Fund Management
What's New In Investments, Funds? - Amundi, GAM

The latest offerings in investments, such as funds and structured products, and other notable developments.
  Amundi
  European asset manager Amundi has launched the Amundi
  Outsourced Chief Investment Officer (OCIO) division to shift some
  or all the investment functions typically performed by an
  investment committee on to Amundi and leverage its multi-asset
  investment platform and other resources. The service will be led
  by senior advisors with specialised client knowledge in pension
  funds, insurance, family offices, sovereigns, central banks,
  corporates, and agencies, the group said.

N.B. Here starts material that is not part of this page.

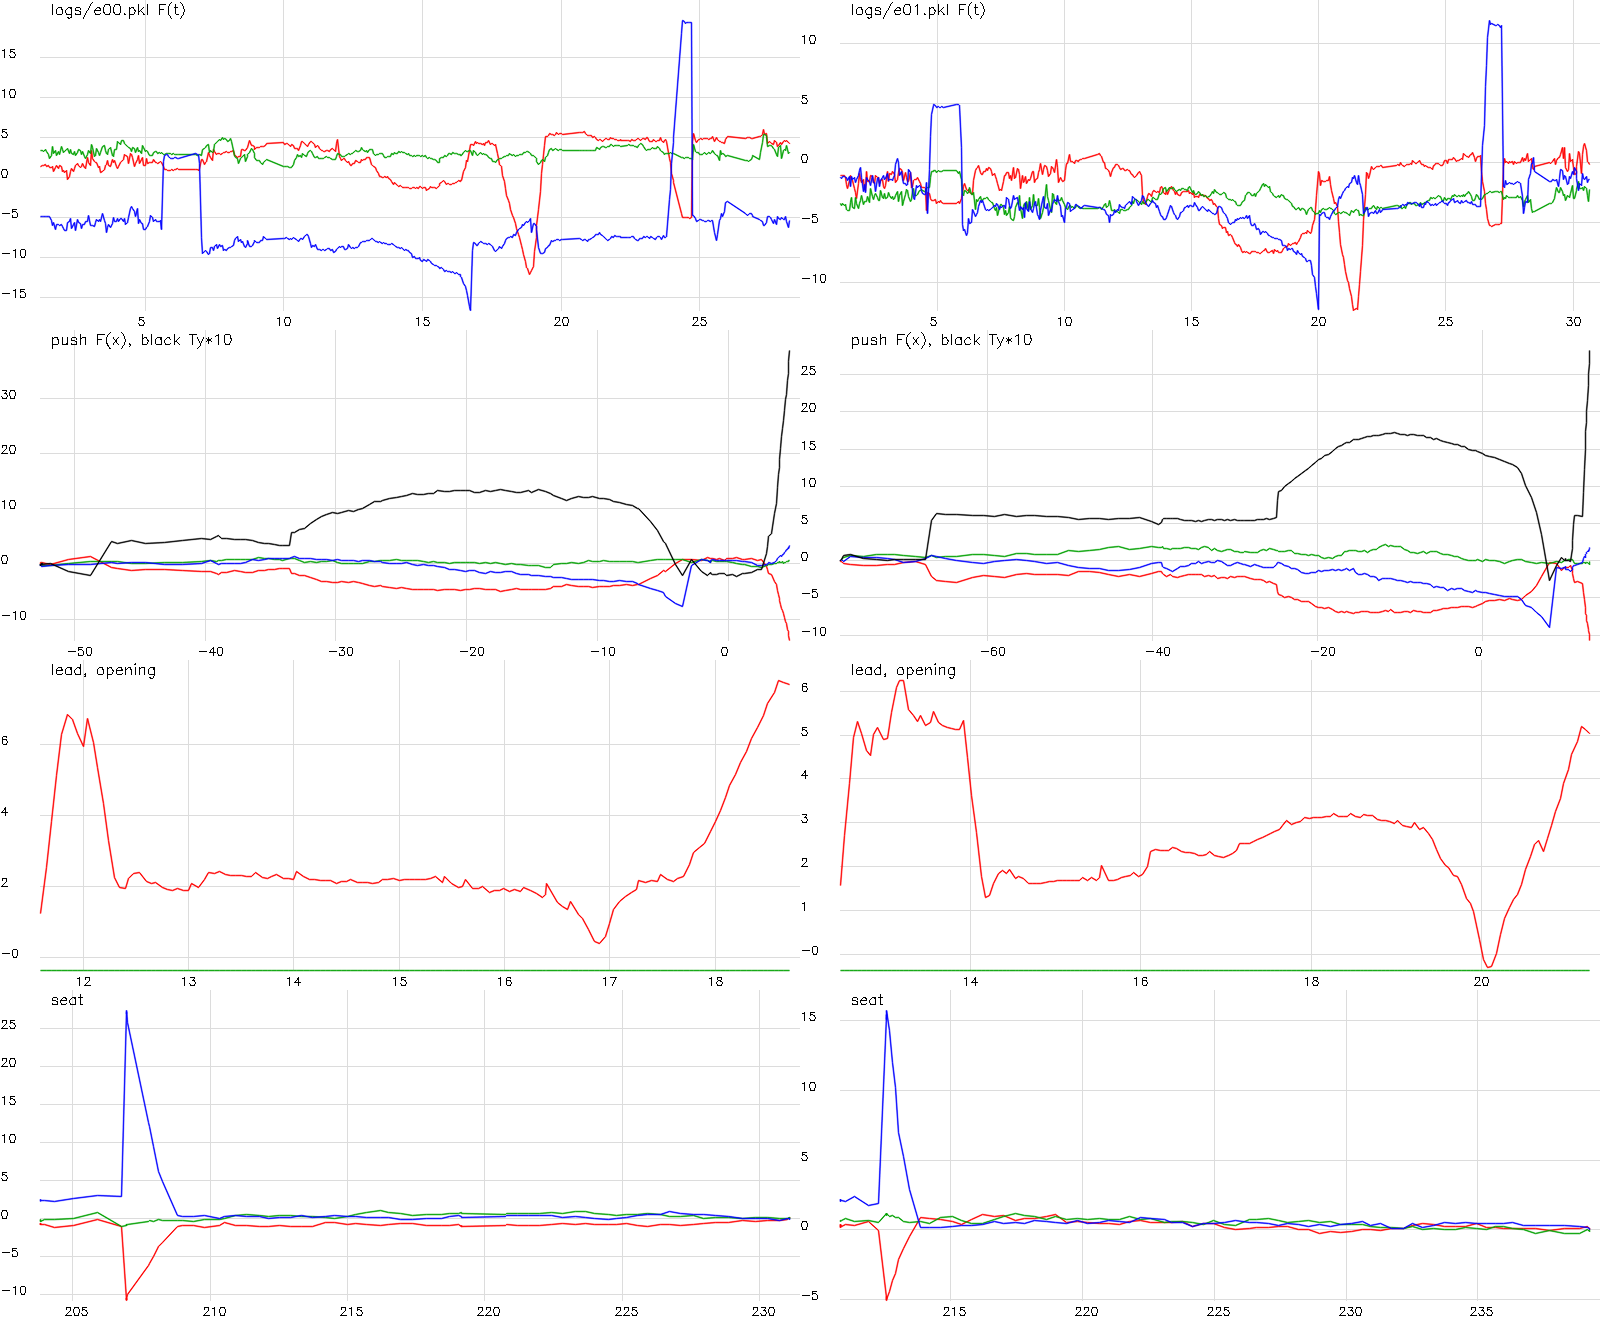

Opting for an "outsourced chief investment officer" model often benefits smaller family offices and wealth houses as it is expensive to provide such services in-house.

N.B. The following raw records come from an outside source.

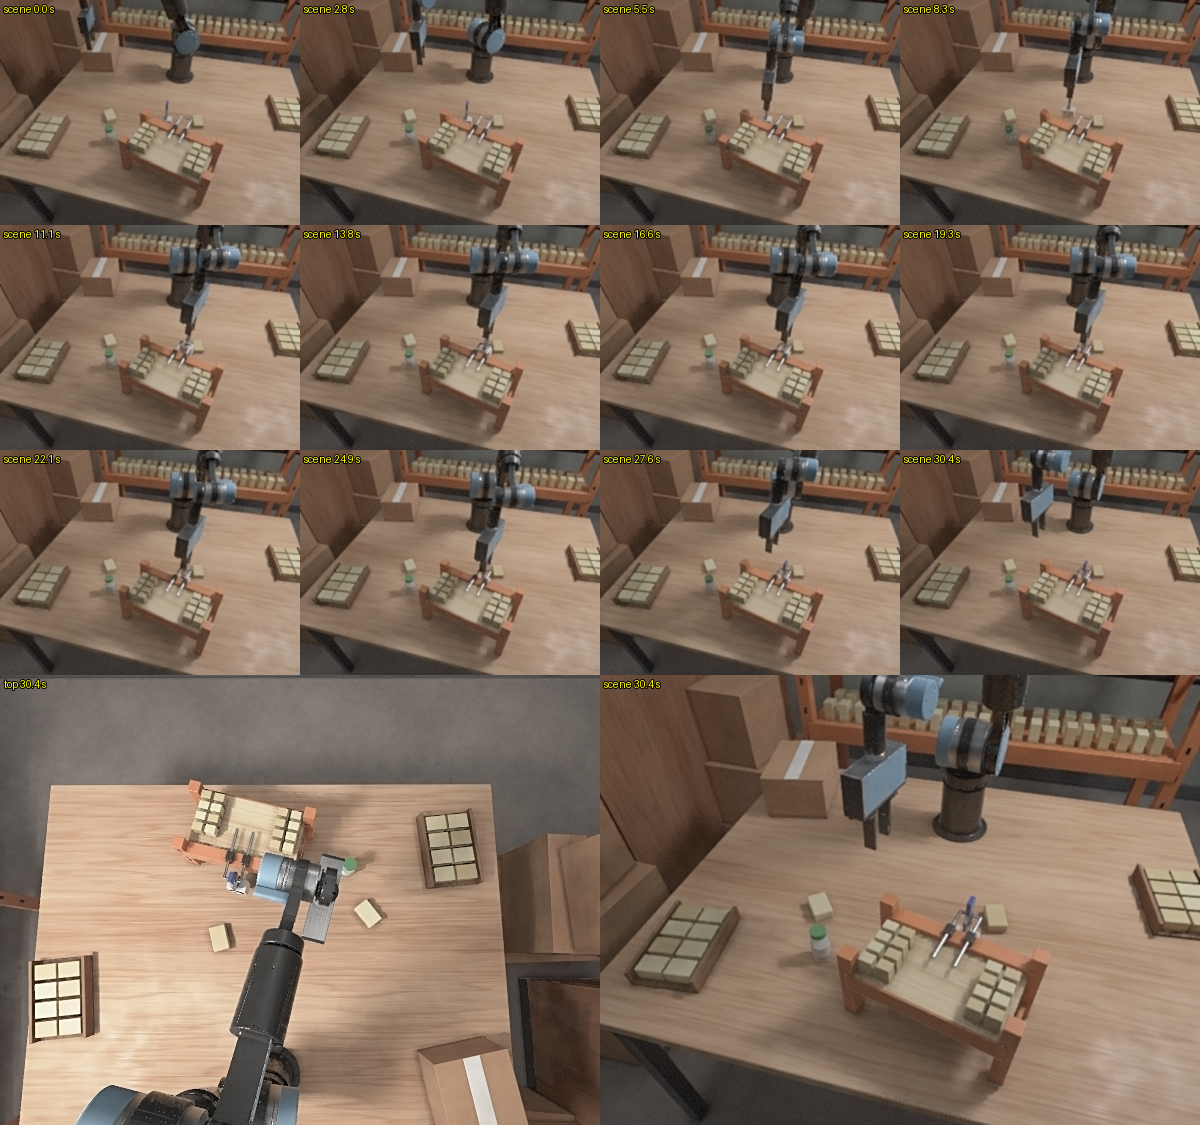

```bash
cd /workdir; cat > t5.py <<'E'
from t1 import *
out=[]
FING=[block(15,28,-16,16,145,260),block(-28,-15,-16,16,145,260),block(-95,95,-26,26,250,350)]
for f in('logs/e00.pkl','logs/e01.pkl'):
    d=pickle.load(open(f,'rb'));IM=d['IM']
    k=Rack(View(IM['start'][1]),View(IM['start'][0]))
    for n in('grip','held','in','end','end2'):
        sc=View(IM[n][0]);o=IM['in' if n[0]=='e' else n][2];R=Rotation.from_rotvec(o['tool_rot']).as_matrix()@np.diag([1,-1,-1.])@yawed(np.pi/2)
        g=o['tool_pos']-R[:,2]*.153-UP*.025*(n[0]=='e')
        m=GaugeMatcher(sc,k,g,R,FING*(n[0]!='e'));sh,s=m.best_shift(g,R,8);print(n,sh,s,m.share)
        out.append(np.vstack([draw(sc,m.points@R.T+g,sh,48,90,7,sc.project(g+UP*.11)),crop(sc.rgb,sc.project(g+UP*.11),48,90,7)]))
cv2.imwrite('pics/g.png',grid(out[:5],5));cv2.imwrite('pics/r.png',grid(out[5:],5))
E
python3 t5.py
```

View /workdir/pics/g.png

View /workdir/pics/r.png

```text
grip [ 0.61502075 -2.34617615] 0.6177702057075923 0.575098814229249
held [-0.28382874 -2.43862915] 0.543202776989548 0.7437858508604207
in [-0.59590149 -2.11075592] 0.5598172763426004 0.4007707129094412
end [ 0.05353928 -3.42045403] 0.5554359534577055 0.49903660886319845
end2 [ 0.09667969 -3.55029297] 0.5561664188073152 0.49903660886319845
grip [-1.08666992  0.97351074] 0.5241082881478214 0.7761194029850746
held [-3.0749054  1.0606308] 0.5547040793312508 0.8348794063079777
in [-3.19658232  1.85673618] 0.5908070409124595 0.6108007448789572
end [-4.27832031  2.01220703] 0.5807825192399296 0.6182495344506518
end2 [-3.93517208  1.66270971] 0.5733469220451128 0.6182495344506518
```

Amundi's new division combines 28 OCIO professionals, some located in Paris, Milan, Munich and Hong-Kong for increased proximity with clients, and around 200 working across the firm’s multi-asset investment platform. The outsourcing will also encompass Amundi's funds and managers selection, analysts and researchers. “Our offering extends all the way to acting as a trusted partner on their investment plans and structures,” Matteo Germano, Amundi's head of multi-asset investment platform, said.
The goal is to help institutional investors reduce costs, improve investments decision-making and provide better visibility and control of overall risks, both in operations and investment, the group said.
“Institutional investors are facing a series of challenges: low interest rates, macro and markets uncertainties, and IT and regulatory pressures. They can outsource this operational investment complexity to Amundi as an OCIO partner and focus on their core business," Laurent Tignard, head of the division, said.
  The Crédit Agricole subsidiary, and one of Europe's largest asset
  managers, has been offering OCIO solutions to external clients
  since 2009, with roughly €44 billion (£38.5 billion) managed on
  behalf of external companies.
  
  GAM Investments
  GAM
  Investments, the Zurich-listed group, has launched a
  sustainable local emerging market bond strategy. This has been
  developed alongside VBV-Pensionskasse, a pension fund for
  sustainable investments in Austria. 
  
  VBV has moved a three-digit million investment into the new
  sustainable solution. The strategy will be managed by GAM’s
  emerging markets debt team and is the first in a range of
  sustainable investment strategies the firm plans to launch in
  2021, it said in a statement yesterday. 
  
  The strategy seeks to generate long-term financial returns by
  investing in a way that is sensitive to the impact
  decision-making may have on society and the environment. The
  approach combines a tilt to sovereign debt with higher
  environmental, social and governance (ESG) scores, as defined by
  its benchmark, the JP Morgan ESG GBI-EM GD Index, with the team’s
  proprietary investment process.
  
  “We have taken ESG factors into account in our investment process
  for our local emerging bond strategy for a number of years,
  purely for their impact on risk-adjusted returns. However, as ESG
  factors become more efficiently priced in the sovereign debt
  market, we believe that now is the time for a strategy that
  targets both a specific ESG tilt and integrates ESG factors from
  a risk/return perspective,” Paul McNamara, investment director
  for emerging market debt at GAM, said.
  
  GAM had SFr122 billion ($138.0 billion) as at 31 December 2020.